Merci à F.P pour son indispensable question.

En d'autres termes, quand je suis à vélo, dégoulinant de sueur dans l'ascension d'un col, à quelle vitesse dois-je me déplacer pour me débarrasser de ces satanés insectes ?

Avant toute chose, sachons qu'il y a « mouche » et « mouche ». On en recense plusieurs dizaines depuis la fameuse Scatophaga stercoraria (mouche à merde) jusqu'à la Musca domestica, la mouche domestique et ses yeux rouges, en passant par la non-moins célèbre Calliphora vomitoria (grosse mouche bleue) ou la Bactrocera oleae (mouche de l'olive).

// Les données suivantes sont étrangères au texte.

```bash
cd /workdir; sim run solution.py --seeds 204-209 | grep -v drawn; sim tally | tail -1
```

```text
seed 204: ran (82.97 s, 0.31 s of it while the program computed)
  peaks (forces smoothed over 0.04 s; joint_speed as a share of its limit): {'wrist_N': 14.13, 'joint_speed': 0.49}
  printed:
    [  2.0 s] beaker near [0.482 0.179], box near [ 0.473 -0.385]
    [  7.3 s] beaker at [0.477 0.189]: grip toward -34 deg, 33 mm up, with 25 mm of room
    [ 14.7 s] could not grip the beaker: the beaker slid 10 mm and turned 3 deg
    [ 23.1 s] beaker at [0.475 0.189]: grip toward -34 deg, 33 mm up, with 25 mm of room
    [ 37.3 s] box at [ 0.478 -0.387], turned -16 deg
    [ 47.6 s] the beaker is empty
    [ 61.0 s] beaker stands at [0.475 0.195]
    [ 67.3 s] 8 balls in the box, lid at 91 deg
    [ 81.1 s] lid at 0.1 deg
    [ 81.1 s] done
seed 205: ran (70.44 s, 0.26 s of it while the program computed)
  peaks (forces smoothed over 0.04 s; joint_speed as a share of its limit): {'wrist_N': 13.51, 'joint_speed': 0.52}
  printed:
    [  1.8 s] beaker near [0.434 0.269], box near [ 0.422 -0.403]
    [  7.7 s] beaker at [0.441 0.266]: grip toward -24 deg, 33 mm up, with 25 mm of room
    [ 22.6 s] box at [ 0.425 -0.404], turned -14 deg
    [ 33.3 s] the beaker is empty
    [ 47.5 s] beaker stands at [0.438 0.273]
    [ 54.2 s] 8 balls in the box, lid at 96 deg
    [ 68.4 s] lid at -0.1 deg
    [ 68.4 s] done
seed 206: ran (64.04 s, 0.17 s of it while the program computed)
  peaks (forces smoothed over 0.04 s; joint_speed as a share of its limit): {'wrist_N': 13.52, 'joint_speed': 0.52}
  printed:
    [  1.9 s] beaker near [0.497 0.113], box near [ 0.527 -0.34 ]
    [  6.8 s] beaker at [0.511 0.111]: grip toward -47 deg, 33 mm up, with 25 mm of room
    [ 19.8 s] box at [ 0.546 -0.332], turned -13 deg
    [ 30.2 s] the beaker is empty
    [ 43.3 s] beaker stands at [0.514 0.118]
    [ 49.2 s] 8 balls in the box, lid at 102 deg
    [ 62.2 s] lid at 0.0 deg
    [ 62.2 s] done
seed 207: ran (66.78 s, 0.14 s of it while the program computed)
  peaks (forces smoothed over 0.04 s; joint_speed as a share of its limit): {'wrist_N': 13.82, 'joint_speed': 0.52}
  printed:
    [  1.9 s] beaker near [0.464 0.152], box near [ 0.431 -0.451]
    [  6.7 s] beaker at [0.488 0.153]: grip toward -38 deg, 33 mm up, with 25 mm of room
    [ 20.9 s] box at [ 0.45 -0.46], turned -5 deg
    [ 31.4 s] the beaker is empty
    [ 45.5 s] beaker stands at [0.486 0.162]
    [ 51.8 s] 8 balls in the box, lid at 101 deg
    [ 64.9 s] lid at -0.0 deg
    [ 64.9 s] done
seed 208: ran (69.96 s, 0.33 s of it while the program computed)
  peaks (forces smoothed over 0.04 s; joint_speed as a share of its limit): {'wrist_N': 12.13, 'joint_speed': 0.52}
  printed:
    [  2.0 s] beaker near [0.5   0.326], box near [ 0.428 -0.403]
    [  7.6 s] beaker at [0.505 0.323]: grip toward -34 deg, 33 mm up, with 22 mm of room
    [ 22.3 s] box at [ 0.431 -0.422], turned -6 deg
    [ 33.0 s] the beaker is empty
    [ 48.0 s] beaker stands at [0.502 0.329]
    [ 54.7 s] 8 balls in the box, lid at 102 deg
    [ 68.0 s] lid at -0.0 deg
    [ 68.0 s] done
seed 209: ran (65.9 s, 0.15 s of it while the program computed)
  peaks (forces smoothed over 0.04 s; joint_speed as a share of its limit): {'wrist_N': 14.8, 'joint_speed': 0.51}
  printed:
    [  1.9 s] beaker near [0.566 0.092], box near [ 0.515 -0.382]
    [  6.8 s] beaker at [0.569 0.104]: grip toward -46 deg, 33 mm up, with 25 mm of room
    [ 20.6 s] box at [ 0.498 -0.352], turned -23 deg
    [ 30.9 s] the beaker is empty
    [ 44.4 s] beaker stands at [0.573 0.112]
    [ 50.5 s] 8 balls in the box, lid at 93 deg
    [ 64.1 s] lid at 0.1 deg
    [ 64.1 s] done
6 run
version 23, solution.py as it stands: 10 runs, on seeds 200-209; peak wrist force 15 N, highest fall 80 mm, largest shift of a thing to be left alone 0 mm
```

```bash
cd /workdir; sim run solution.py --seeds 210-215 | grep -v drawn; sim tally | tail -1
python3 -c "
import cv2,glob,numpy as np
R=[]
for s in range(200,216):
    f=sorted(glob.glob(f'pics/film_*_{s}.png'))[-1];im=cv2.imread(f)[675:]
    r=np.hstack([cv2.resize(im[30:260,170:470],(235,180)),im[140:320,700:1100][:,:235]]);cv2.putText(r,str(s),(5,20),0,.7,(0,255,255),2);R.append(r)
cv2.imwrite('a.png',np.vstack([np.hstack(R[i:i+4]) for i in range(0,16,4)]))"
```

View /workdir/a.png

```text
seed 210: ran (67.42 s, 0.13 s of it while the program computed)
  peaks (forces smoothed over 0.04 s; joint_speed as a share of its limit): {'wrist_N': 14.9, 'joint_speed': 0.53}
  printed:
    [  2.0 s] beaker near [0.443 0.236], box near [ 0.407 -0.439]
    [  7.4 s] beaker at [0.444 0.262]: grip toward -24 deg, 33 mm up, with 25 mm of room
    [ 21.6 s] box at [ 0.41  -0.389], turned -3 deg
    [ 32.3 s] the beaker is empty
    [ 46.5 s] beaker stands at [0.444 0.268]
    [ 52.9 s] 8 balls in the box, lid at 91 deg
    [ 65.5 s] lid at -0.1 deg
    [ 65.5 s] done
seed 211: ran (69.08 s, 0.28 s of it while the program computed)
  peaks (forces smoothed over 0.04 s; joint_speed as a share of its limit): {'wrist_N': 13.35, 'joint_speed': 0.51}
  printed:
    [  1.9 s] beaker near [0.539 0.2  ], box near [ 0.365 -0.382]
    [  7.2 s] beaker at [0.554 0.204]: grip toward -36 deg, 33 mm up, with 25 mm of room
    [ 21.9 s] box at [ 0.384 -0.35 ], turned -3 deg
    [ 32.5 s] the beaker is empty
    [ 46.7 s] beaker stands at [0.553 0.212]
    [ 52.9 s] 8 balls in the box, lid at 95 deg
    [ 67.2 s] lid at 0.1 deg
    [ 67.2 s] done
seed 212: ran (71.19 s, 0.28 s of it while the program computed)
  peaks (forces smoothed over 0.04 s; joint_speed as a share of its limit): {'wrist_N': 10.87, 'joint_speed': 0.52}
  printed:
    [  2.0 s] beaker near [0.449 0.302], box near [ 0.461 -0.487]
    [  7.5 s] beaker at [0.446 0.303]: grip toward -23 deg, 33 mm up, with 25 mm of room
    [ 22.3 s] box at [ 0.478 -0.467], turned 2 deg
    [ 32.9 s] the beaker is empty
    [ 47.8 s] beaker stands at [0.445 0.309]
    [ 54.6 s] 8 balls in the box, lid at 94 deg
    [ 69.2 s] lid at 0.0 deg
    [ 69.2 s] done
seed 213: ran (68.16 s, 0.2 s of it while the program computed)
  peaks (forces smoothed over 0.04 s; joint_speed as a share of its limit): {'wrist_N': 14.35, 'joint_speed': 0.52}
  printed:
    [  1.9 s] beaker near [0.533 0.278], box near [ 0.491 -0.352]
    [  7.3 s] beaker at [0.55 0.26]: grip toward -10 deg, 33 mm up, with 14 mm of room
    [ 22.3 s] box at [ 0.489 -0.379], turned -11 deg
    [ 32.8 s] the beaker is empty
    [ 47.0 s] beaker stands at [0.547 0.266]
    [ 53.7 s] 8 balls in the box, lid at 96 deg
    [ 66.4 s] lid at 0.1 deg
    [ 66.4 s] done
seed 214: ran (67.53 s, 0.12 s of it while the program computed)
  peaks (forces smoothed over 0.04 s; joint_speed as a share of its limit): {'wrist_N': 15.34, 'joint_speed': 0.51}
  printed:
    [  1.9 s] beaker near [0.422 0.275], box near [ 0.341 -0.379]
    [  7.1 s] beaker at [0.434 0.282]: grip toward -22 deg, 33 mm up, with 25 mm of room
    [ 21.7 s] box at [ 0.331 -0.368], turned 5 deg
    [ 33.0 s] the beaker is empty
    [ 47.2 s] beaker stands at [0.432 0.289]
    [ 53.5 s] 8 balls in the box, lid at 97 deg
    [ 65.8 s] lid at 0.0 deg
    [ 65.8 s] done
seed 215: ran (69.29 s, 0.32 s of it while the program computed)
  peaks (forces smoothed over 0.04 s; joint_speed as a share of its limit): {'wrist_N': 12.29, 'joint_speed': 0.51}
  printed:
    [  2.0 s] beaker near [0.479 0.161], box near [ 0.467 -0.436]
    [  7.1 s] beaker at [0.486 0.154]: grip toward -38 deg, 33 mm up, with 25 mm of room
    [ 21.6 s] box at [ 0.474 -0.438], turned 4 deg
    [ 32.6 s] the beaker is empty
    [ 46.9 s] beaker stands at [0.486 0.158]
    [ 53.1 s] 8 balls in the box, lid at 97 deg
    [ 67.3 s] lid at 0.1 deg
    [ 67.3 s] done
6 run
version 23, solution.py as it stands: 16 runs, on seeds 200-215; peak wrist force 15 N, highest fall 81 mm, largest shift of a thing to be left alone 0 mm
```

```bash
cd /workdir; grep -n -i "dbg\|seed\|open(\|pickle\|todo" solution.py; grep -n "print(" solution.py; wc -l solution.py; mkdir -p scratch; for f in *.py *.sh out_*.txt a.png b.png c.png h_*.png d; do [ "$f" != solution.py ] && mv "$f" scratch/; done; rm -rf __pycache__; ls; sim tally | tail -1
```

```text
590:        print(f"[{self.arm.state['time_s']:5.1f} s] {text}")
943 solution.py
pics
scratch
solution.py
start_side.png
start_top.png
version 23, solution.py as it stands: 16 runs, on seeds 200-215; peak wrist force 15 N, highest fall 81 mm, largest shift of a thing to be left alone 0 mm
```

A la base, même si le terme s'est ensuite généralisé à tout ce qui vole et que l'on chasse de la main, une mouche est un diptère autrement dit un insecte à deux ailes (di-ptère). Ce qui est relativement peu courant chez ces bestioles. La prochaine fois que vous les croisez, regardez de plus près la guêpe ou l'abeille, encore que ce soit moins risqué et tout aussi flagrant chez le papillon ou la libellule, tous ont bien 4 ailes, contrairement à l'idée que l'on s'en fait (tout comme la girafe à 4 cornes d'ailleurs mais c'est une autre histoire).

La mouche commune agite donc ses deux ailes membraneuses 200 à 300 fois par secondes (le moustique, lui, peut atteindre les 1000 battements/secondes) ce qui lui permet d'atteindre la vitesse astronomique de 8km/h, équivalent à un léger footing chez l'homme.

Il ne s'agit pourtant pas de se laisser décourager si les mouches arrivent malgré tout à vous suivre quand vous êtes à vélo. Elles disposent d'au moins deux artifices pour augmenter leur vitesse relative par rapport au sol. D'abord de micro-arrêts sur votre visage ruisselant de transpiration, qui leur permettent de prendre appui et d'augmenter leur vitesse. Ensuite, quand on parle d'une vitesse de 7 à 8km/h pour la mouche, il s'agit d'une vitesse par rapport à l'air dans lequel elle se déplace. Or, chaque cycliste qui avance déplace avec lui une certaine masse d'air, celle-là même qui permet à ses congénères de se placer « dans sa roue », et de profiter de l'aspiration. En ce déplaçant dans cette masse d'air en mouvement, la mouche augmente sa vitesse par rapport au sol, tout comme la mouche qui vole dans un train en circulation peut atteindre des vitesses prodigieuses.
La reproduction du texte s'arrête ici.